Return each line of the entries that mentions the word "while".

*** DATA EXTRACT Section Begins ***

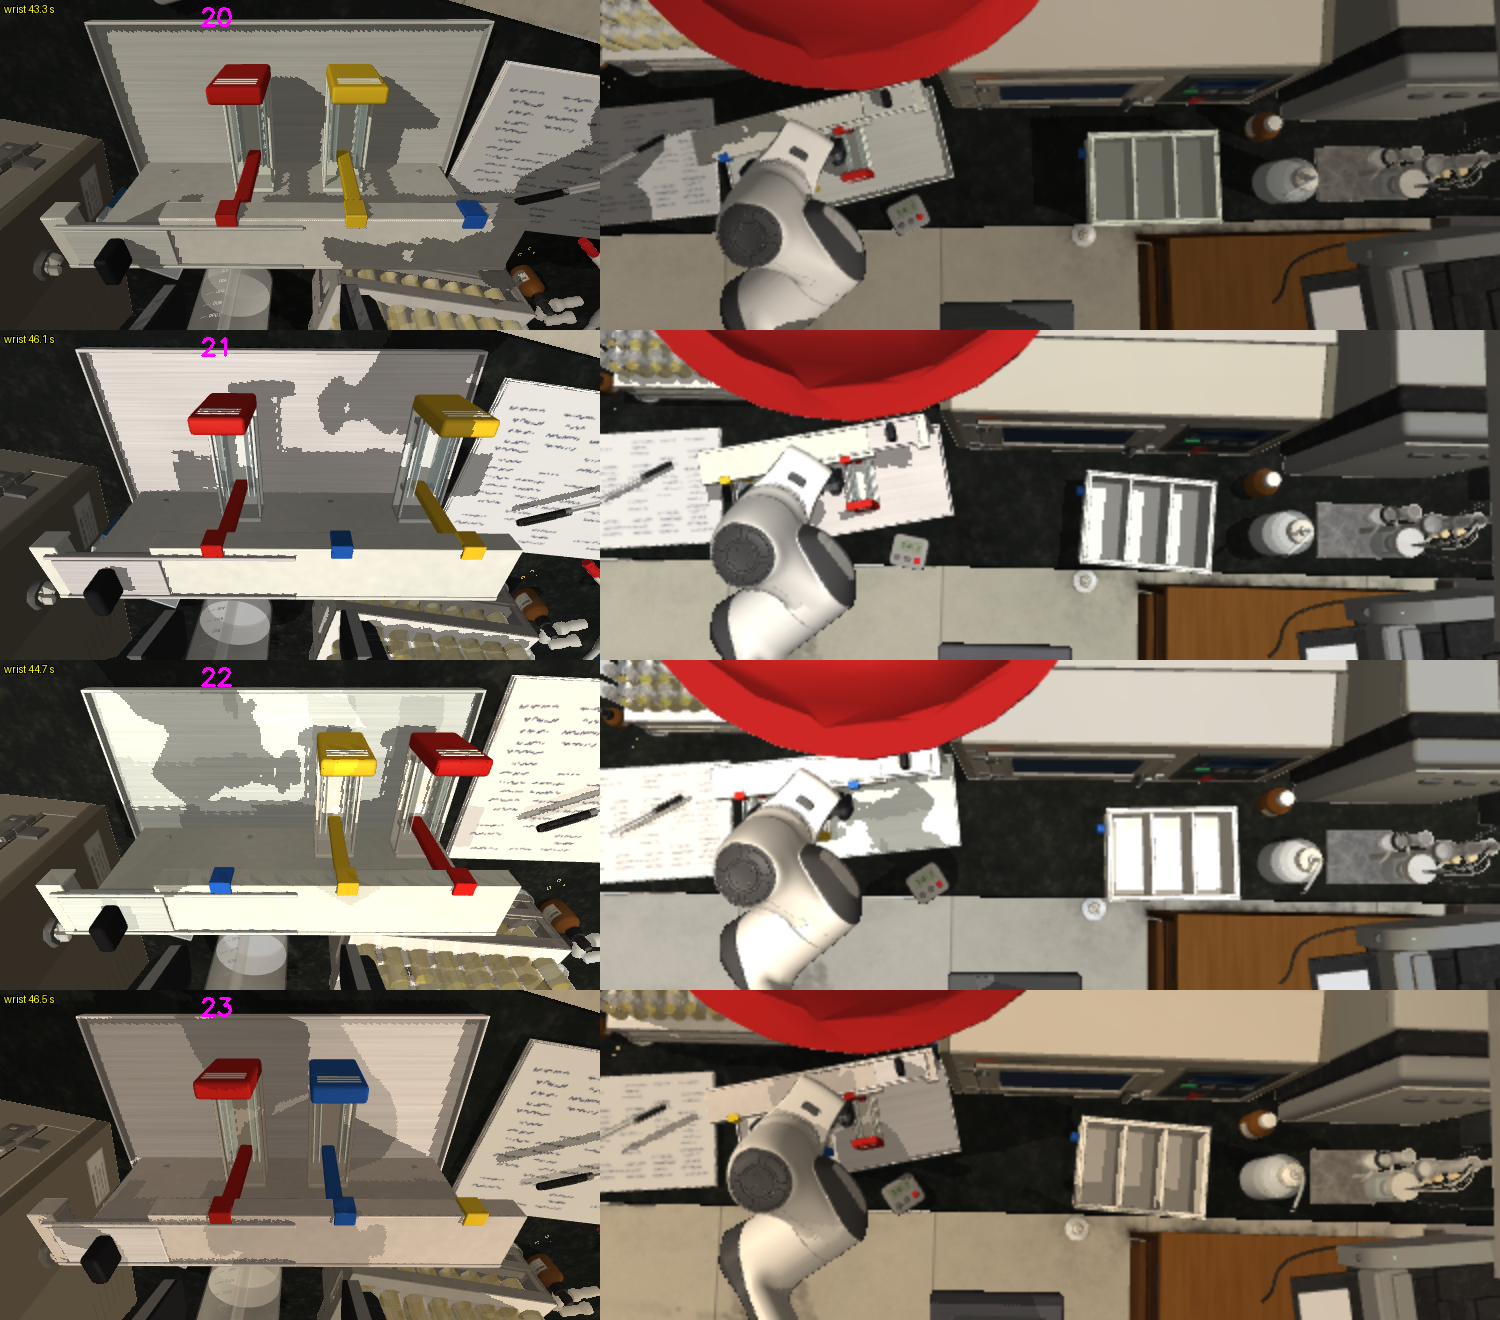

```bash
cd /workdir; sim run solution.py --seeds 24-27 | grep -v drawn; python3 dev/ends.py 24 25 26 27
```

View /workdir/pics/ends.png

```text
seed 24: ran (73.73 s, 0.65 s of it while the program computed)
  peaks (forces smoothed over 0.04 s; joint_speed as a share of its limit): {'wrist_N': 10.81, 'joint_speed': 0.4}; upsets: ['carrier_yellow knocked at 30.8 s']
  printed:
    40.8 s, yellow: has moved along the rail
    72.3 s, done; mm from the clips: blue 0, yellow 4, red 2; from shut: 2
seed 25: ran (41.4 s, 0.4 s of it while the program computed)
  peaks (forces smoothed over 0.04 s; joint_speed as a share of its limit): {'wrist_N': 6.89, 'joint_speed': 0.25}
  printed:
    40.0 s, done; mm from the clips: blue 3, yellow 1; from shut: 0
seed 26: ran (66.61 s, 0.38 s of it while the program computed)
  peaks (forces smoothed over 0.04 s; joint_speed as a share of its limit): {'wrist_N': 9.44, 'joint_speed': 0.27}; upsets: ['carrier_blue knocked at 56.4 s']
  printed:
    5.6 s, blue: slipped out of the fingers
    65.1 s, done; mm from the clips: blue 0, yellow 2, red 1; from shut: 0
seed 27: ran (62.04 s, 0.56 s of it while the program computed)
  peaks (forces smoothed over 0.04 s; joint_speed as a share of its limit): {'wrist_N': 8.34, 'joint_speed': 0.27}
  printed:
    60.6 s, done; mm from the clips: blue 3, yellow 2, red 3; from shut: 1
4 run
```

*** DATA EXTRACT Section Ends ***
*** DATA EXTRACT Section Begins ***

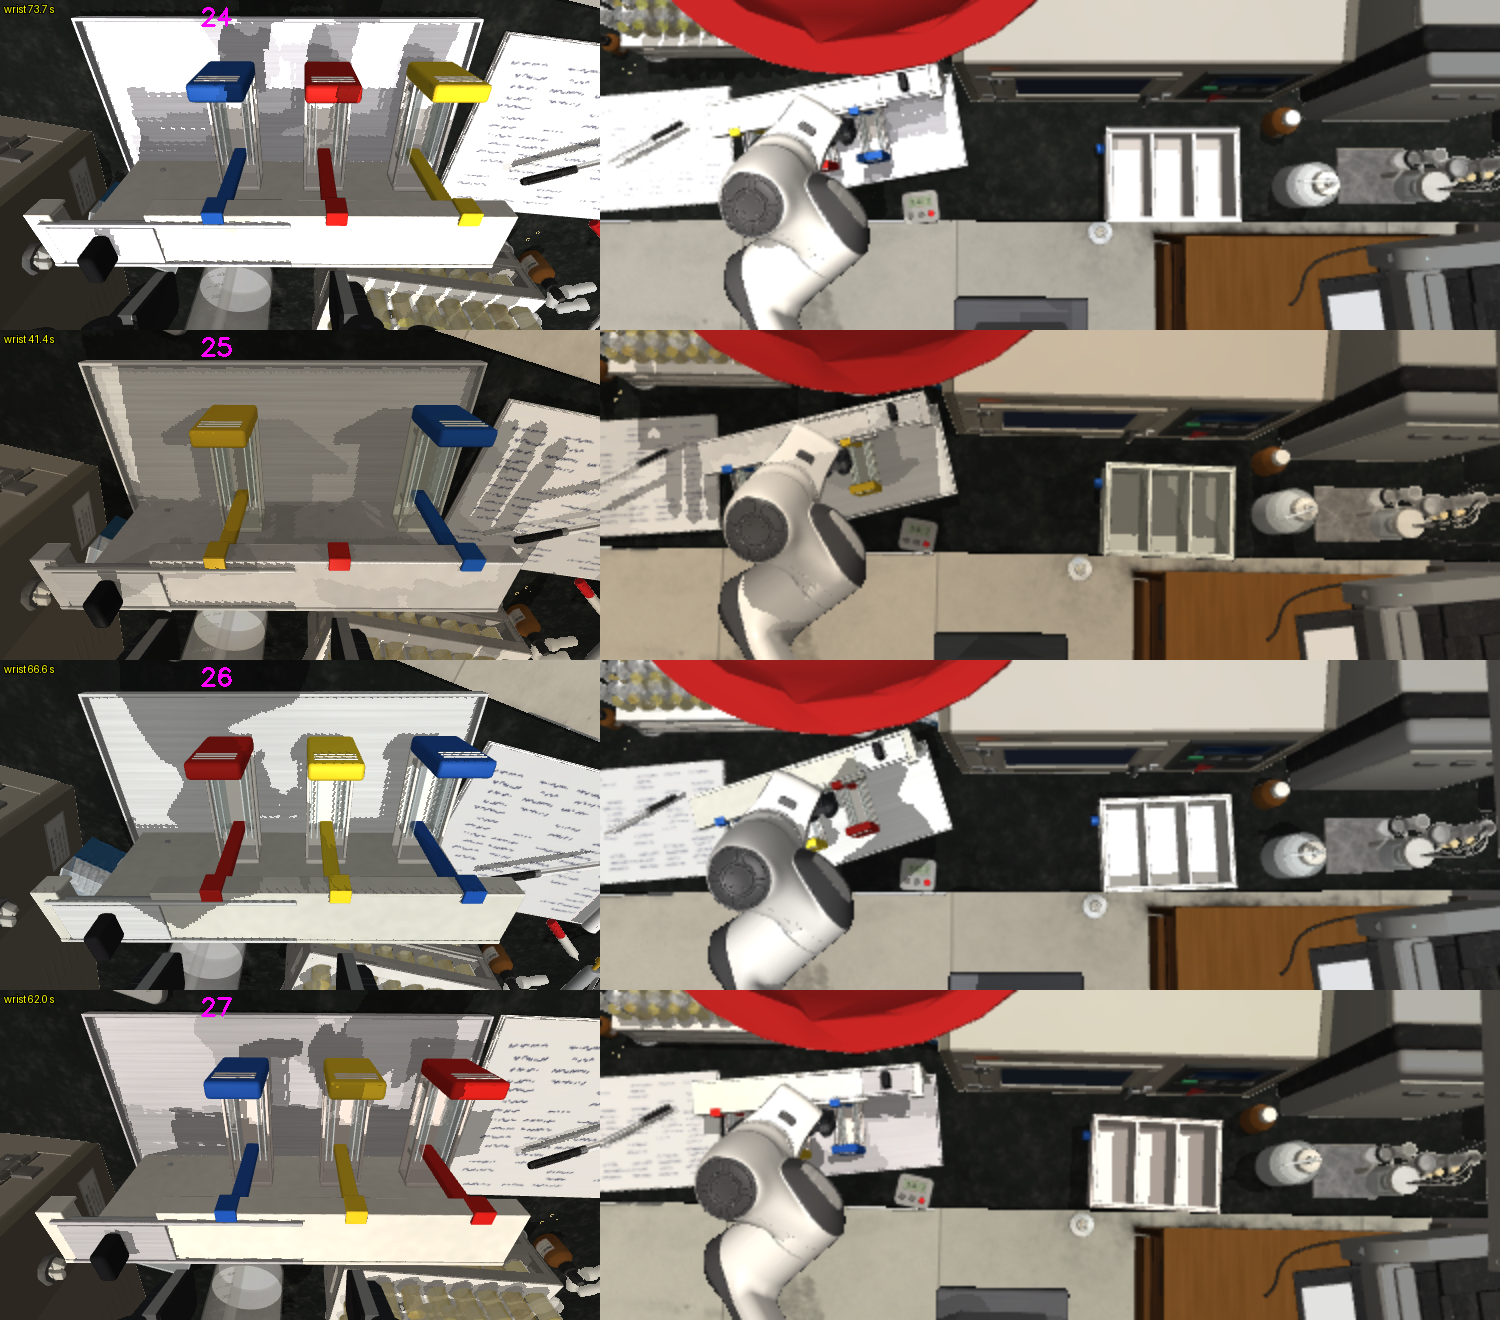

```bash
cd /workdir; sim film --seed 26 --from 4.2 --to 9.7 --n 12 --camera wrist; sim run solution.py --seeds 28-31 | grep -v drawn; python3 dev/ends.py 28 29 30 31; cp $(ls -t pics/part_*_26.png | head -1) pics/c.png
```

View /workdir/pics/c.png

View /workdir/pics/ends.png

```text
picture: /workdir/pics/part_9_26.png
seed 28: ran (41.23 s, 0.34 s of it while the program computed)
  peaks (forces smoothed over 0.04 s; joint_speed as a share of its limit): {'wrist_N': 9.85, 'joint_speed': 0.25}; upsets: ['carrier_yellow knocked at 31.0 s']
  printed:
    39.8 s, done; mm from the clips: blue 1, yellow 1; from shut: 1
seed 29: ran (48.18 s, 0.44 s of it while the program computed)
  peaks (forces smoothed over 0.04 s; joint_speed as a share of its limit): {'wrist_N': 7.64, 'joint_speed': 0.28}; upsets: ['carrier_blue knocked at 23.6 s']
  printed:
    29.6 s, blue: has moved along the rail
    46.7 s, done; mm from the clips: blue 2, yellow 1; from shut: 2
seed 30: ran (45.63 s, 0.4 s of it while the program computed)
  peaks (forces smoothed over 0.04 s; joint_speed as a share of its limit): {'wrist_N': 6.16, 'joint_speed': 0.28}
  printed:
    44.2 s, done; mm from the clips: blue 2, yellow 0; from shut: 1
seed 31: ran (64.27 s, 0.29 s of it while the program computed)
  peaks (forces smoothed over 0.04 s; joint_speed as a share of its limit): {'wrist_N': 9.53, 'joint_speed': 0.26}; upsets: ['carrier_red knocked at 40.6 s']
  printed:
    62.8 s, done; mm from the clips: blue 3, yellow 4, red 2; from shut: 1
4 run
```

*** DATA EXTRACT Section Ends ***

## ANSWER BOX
seed 24: ran (73.73 s, 0.65 s of it while the program computed)
seed 25: ran (41.4 s, 0.4 s of it while the program computed)
seed 26: ran (66.61 s, 0.38 s of it while the program computed)
seed 27: ran (62.04 s, 0.56 s of it while the program computed)
seed 28: ran (41.23 s, 0.34 s of it while the program computed)
seed 29: ran (48.18 s, 0.44 s of it while the program computed)
seed 30: ran (45.63 s, 0.4 s of it while the program computed)
seed 31: ran (64.27 s, 0.29 s of it while the program computed)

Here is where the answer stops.